As observed with the ABCB1 gene, several response elements are present in the ABCG2 gene that enable recruitment of transcription factors and initiation of gene transcription. The ABCG2 gene, located on chromosome 4q22, also has two promoters, upstream and downstream, that lead to different splicing in the 5′ untranslated region (Bailey-Dell et al., 2001; Campbell et al., 2011). Transcripts with different forms of the 5′ untranslated region contribute to the tissue-specific expression of BCRP. The downstream promoter, located at 18 kb upstream of ATG-containing exon, produces the major transcripts (Fig. 2). Therefore, the following discussion will focus on the downstream promoter. The ABCG2 promoter, like the ABCB1 promoter, lacks a TATA-box but contains multiple binding sites for Sp1 and AP2 transcription factors in proximity to the TSS (at −49 and −50 bp upstream of the TSS). A potential initiator sequence is also found within the ABCG2 promoter (CCACTGC). An AP1 binding site, CCAAT box, and additional Sp1 sites were also identified within −400 bp of the 5′ flanking region. Analysis of the ABCG2 promoter activity using deletion constructs revealed that the sequence up to −312 bp upstream from the TSS confers basal promoter activity. Furthermore, this study suggested the presence of positive regulatory element(s) between −1285 and −628 bp and negative regulatory element(s) between −628 and −312 bp upstream of the TSS (Bailey-Dell et al., 2001).

Fig. 2.

Fig. 2.

Regulatory elements at the human ABCG2 gene promoter. The location of key transcription factor binding sites in the human ABCG2 promoter are shown as the number of base pairs relative to the transcriptional start site (TSS).

Several ligand-activated receptors have been implicated in the regulation of ABCG2 transcription. Ee et al. (2004) identified a functional estrogen response element between −187 and −173 bp of the 5′-flanking region of ABCG2, which was shown to interact with the estrogen receptor to mediate ABCG2 gene activation. Also, the sequences from −1285 to −628 bp and from −243 to −115 bp in the 5′-flanking region were critical for progesterone-activated BCRP transcription, suggesting the presence of two putative progesterone response elements at these locations (Wang et al., 2008). A functional DRE recognized by AHR was also found near the ABCG2 promoter (−194 to −190 bp) (Tan et al., 2010). Interestingly, the same study revealed that mouse Abcg2 gene expression in mouse liver, mammary tissue, and intestinal carcinoma cell lines was not regulated by AHR activation. Indeed, the authors found that there were no conserved putative DREs between human ABCG2 and mouse Abcg2 genes. Additional response elements of xenobiotic-activated transcription factors, including the constitutive androstane receptor and peroxisome proliferator–activated receptor α and γ, were also found at distal locations in the ABCG2 gene (Szatmari et al., 2006; Benoki et al., 2012; Hoque et al., 2012, 2015; Lin et al., 2017). Lastly, stress signals such as hypoxia and inflammation are also known to regulate BCRP expression (Krishnamurthy et al., 2004; Wang et al., 2010; Francois et al., 2017). In summary, the ABCG2 gene, like ABCB1, contains binding sites for numerous transcription factors that can interact to regulate the rate and extent of transactivation.

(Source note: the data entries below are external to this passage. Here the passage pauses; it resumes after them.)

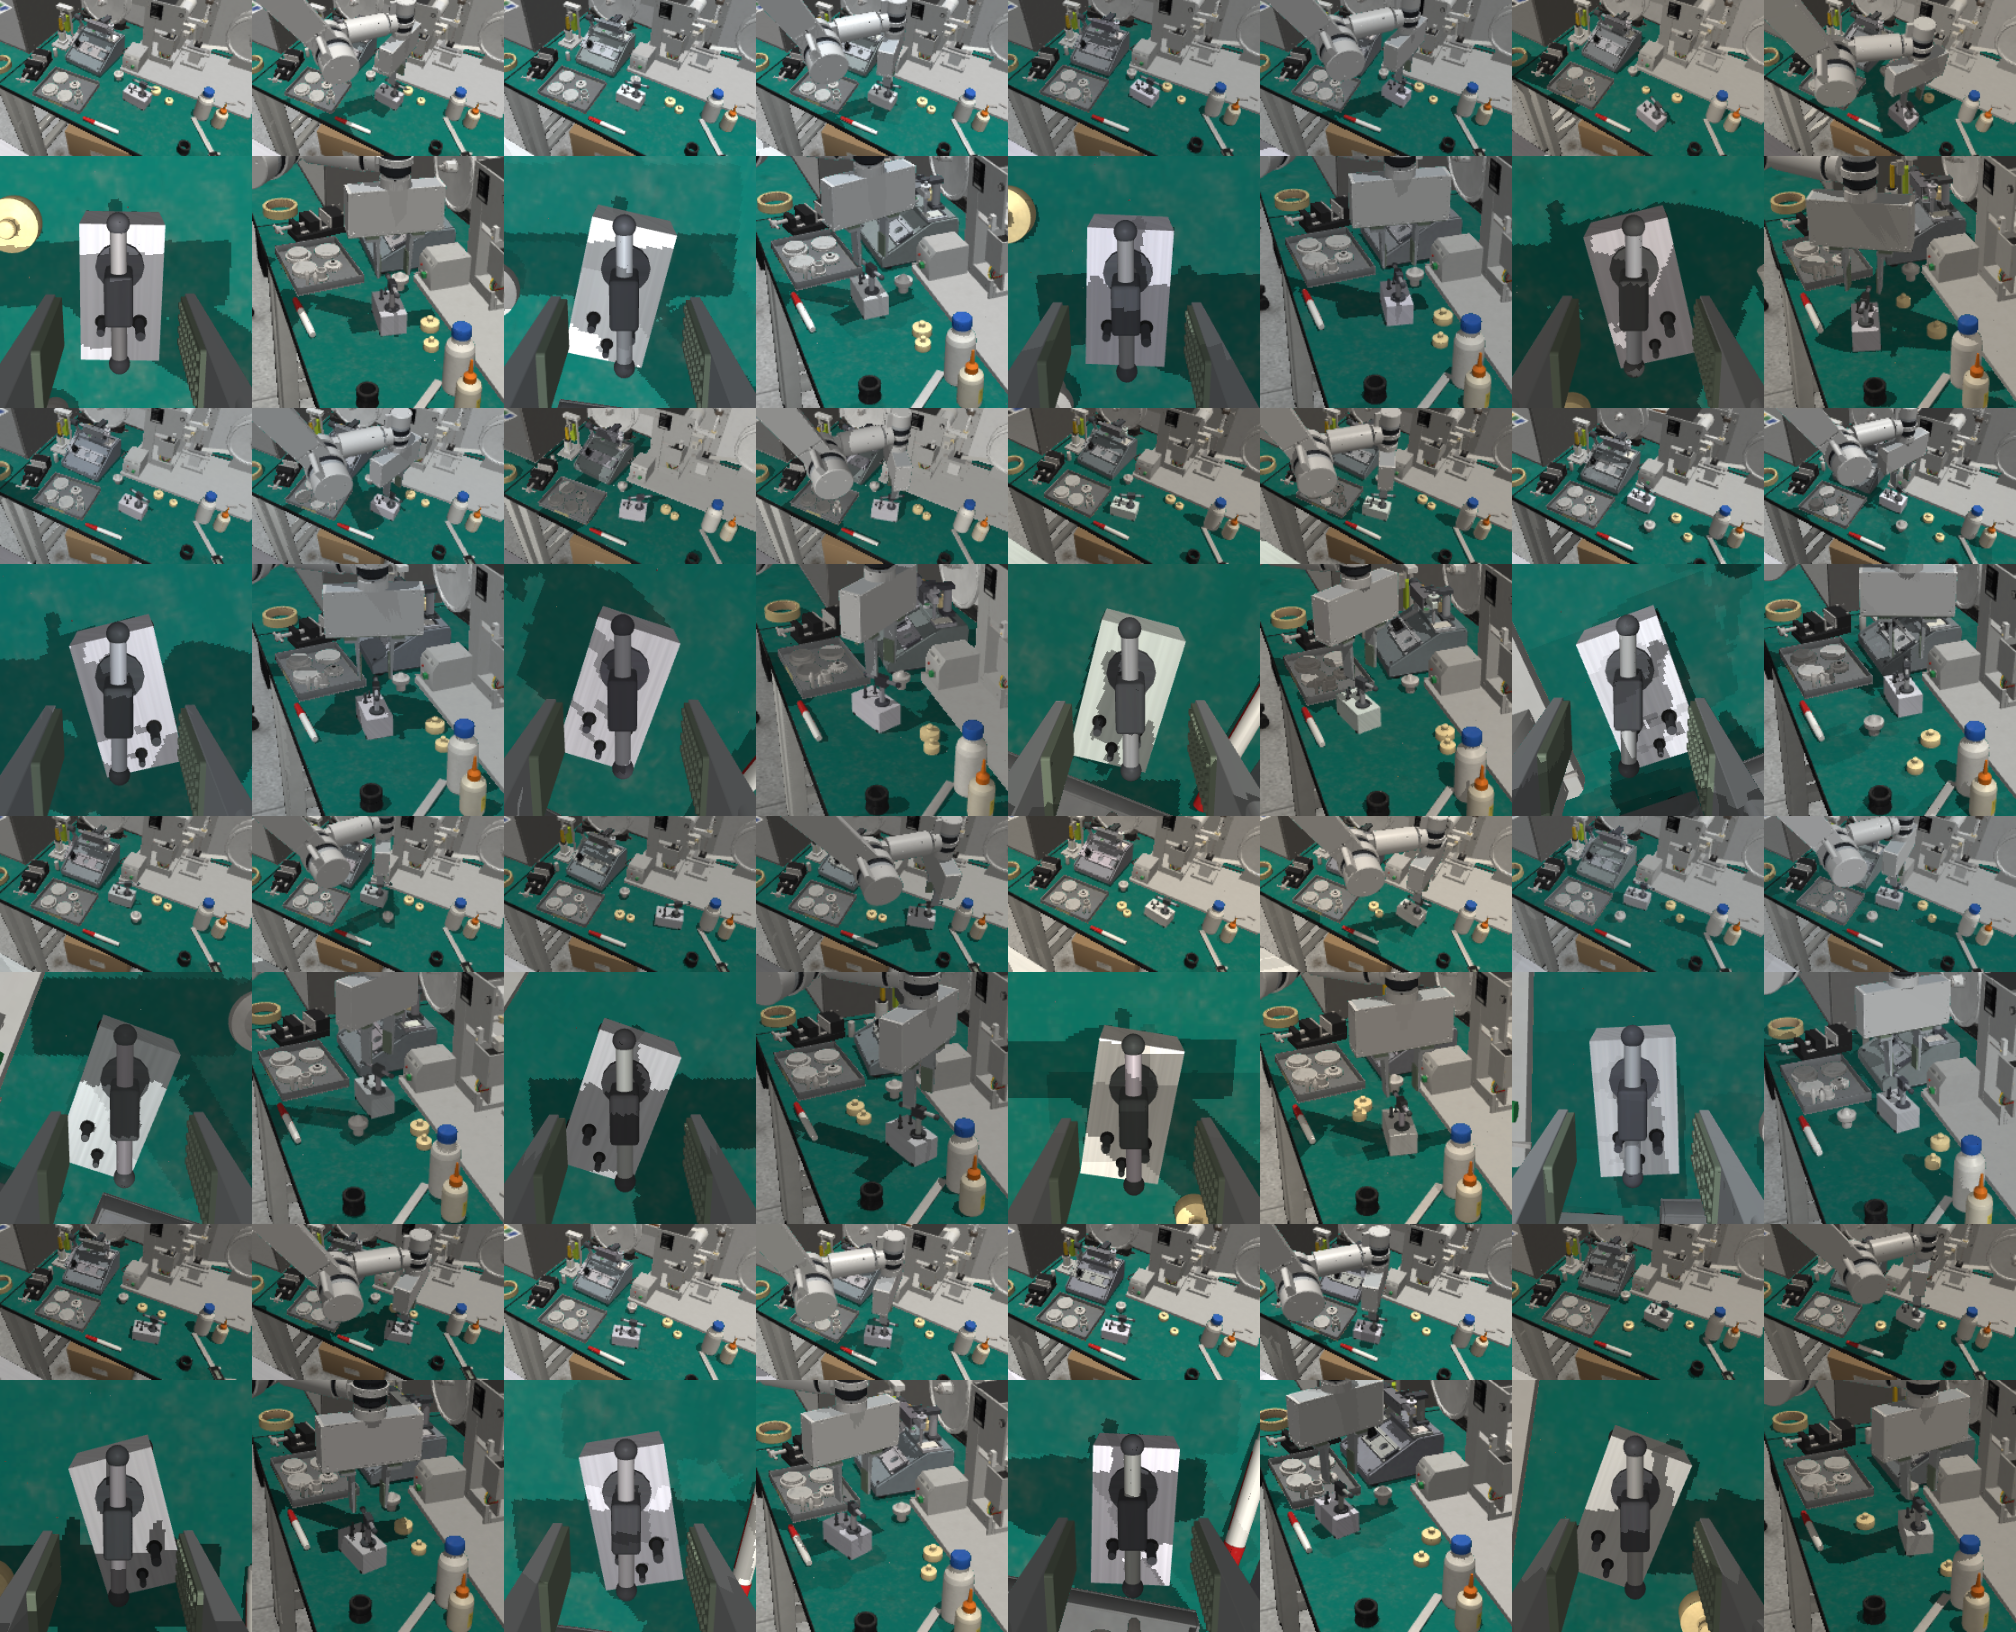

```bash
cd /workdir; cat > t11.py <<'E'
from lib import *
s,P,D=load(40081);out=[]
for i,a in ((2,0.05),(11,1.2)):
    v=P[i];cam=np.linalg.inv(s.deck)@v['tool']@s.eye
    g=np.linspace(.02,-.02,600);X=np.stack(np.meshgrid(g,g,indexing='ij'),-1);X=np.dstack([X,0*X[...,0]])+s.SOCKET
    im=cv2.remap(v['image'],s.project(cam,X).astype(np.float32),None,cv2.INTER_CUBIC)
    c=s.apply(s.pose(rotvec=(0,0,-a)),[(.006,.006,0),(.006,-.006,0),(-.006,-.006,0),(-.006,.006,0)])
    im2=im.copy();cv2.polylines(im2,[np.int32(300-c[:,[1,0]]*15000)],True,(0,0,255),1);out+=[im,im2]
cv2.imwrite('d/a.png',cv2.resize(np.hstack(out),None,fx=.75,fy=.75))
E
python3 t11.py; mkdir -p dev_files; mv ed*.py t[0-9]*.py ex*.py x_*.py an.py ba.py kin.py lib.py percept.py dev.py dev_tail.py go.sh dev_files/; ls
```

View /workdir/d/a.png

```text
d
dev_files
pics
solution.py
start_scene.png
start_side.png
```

Epigenetic Regulation by Histone Acetylation

Regulation of Histone Acetylation

Epigenetics is the regulation of gene expression that induces heritable changes without altering DNA sequence. This process of transcriptional modification has been implicated in the pathogenesis of various diseases, including cancer and neurologic disorders. There are three main mechanisms of epigenetic regulation: DNA methylation, small noncoding RNAs, and histone modifications. Modifications to histone proteins, including acetylation, methylation, phosphorylation, and ubiquitination, can either activate or suppress gene transcription by altering histone-DNA interactions and accessibility of the gene to transcription factors and transcriptional machinery (Allfrey et al., 1964; Pogo et al., 1966; Sung and Dixon, 1970; Lee et al., 1993; Li et al., 1993; Sun and Allis, 2002). The majority of histone modifications occur at the amino terminal tails of histones, which play a key role in stabilizing histone-DNA interactions (Allfrey et al., 1964; Sung and Dixon, 1970).

Histone acetylation is considered the most common and well-studied histone modification for the regulation of gene expression (Allfrey et al., 1964; Puerta et al., 1995; Kuo et al., 1998; Wang et al., 1998). This process occurs at lysine residues of histone amino terminal tails (Iwai et al., 1970; Zhang et al., 1998). Studies have established that histone acetylation enhances gene transcription by neutralizing the positive charge at the histone tails and decreasing histone affinity to the negatively charged backbone of the DNA. Consequently, the DNA sequence becomes more accessible for interaction with transcription factors (Sung and Dixon, 1970; Cary et al., 1982; Hong et al., 1993). However, evidence also suggests that histone acetylation generates specific docking surfaces for transcriptional activators without significantly altering the electrostatic charges of histones (Lee et al., 1993).

Histone acetylation is a dynamic process that is regulated by specific enzymes. HATs facilitate the addition of acetyl groups to lysine residues on histone tails to reduce their overall positive charge (Kuo et al., 1996; Wang et al., 1998). This results in the loss of tight electrostatic interactions between histones and DNA, transforming DNA into an open and relaxed state (Sung and Dixon, 1970; Cary et al., 1982; Hong et al., 1993). This conformation makes DNA more available to transcription factors and subsequently increases gene expression (Lee et al., 1993; Kuo et al., 1998; Wang et al., 1998). Human HATs are classified into three major subfamilies based on sequence similarity: Gcn5/PCAF, MYST, and p300/CBP (Kuo et al., 1996; Ogryzko et al., 1996; Yang et al., 1996; Wang et al., 1997; Clarke et al., 1999; Iizuka and Stillman, 1999). These subfamilies are distinct from each other in structural properties, substrate binding, and catalytic strategies.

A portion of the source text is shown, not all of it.